You can invest your SEP IRA funds in stocks via a bank, brokerage, or other financial institution. As with any stock investment determination, it is advisable to diversify–to put funds in the stock of more than one company.
It is even a good idea to diversify as to industry sector. For example, if in a given year the manufacturing sector does not do well , your consumer-goods stocks might keep the entire portfolio from sinking.
In addition, as the stock markets can prove erratic, it might not be a good idea to put all your SEP-IRA money into stocks. The financial institution at which you establish your SEP-IRA is likely to offer a broad range of stock investment choices. If you need investment guidance, consult with a financial professional.
Bonds have a reputation as a more stable investment than stocks, providing lower return for lower risk. However, their performance can also prove erratic. Your SEP-IRA institution might provide choices of corporate, municipal, county, or state-issued bonds.
Because bonds are likely to provide a lower rate of return than other investment choices are, they can prove a better choice for money that will remain in place for long periods. When considering your options, keep in mind that the IRS requires that you begin withdrawals from your SEP-IRA account by age 70 1/2.
Mutual funds may be made up of stocks, bonds, or a mix of the two. A fund also can include other types of securities. Your SEP-IRA institution is likely to offer a range of mutual funds.
You will usually find that the bank or brokerage has rated the funds as to risk. The mutual fund provider might group stocks into a fund based on industry, region, or stock or bond category. For example, an emerging-market fund might include the stocks of similar types of companies from a number of emerging-market countries.
When choosing mutual funds, investigate thoroughly.

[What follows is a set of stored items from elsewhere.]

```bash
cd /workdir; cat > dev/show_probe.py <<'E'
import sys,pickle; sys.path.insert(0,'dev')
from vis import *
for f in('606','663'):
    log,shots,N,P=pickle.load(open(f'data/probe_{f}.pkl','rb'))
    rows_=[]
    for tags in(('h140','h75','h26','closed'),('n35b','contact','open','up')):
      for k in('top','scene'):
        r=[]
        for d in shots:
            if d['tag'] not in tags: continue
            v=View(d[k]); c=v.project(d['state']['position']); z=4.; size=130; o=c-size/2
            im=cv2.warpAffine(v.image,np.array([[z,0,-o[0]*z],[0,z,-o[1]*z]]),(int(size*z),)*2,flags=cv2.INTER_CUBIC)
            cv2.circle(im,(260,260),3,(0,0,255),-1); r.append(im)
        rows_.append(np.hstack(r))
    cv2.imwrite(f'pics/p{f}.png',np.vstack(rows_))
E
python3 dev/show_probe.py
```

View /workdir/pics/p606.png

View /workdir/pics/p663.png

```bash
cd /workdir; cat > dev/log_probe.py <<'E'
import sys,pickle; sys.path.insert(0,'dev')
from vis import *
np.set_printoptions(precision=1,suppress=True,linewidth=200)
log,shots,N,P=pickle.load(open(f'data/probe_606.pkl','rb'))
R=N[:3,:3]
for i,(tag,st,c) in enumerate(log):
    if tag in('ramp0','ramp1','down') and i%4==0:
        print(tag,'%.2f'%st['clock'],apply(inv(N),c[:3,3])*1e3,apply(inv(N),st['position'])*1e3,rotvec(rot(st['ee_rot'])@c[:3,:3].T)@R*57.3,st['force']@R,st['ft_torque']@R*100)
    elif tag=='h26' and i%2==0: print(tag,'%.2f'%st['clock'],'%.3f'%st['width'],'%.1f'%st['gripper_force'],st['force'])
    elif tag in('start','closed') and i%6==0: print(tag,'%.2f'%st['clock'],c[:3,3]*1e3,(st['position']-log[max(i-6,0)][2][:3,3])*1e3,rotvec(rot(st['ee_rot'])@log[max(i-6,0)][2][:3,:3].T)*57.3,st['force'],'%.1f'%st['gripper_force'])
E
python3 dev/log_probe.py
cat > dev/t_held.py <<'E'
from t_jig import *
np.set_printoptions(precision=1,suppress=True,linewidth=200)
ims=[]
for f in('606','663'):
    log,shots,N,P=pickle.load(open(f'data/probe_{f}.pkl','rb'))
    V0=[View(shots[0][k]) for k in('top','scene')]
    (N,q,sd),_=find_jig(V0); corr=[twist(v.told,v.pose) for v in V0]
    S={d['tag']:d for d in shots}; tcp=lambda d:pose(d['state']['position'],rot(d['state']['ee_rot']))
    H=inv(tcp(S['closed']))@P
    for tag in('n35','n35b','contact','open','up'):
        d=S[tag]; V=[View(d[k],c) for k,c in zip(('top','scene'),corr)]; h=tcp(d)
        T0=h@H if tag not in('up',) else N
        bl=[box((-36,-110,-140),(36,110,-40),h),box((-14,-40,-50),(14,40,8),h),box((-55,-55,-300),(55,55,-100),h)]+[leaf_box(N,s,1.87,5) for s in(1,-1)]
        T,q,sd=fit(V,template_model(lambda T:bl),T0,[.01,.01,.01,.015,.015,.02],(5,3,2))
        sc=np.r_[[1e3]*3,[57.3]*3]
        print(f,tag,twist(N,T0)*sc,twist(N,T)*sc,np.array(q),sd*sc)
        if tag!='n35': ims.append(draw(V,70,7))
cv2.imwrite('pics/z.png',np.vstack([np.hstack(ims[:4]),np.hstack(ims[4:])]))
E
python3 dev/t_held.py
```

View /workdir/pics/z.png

Though past performance is never a guarantee of future results, it is still advisable to look into that performance carefully. Take your time when making a mutual fund decision. Consider the reputation of the fund provider, as well as trends in the country, the region, or the industry of the fund itself.
“You can set up an individual retirement annuity by purchasing an annuity contract or an endowment contract from a life insurance company,” according to the IRS. To prevent abuse, “contract must provide that contributions cannot be more than the deductible amount for an IRA for the year,” according to Publication 590.
In addition, if any premiums are refunded to you, you have to put that money back into the annuity, whether to purchase additional benefits that year or “to pay for future premiums.”
Moreover, the contract must provide for premium flexibility so that your premiums will rise or fall with your income level. Further, the annuity contract has to be non-transferable and non-forfeitable. Be sure your life insurance company understands the strictures of IRA annuity contracts before you make the purchase.
An option is a “…financial derivative that represents a contract sold by one party (option writer) to another party (option holder),” according to Investopedia.com. The contract gives you the option of buying or selling an asset “at an agreed-upon price” by a certain date.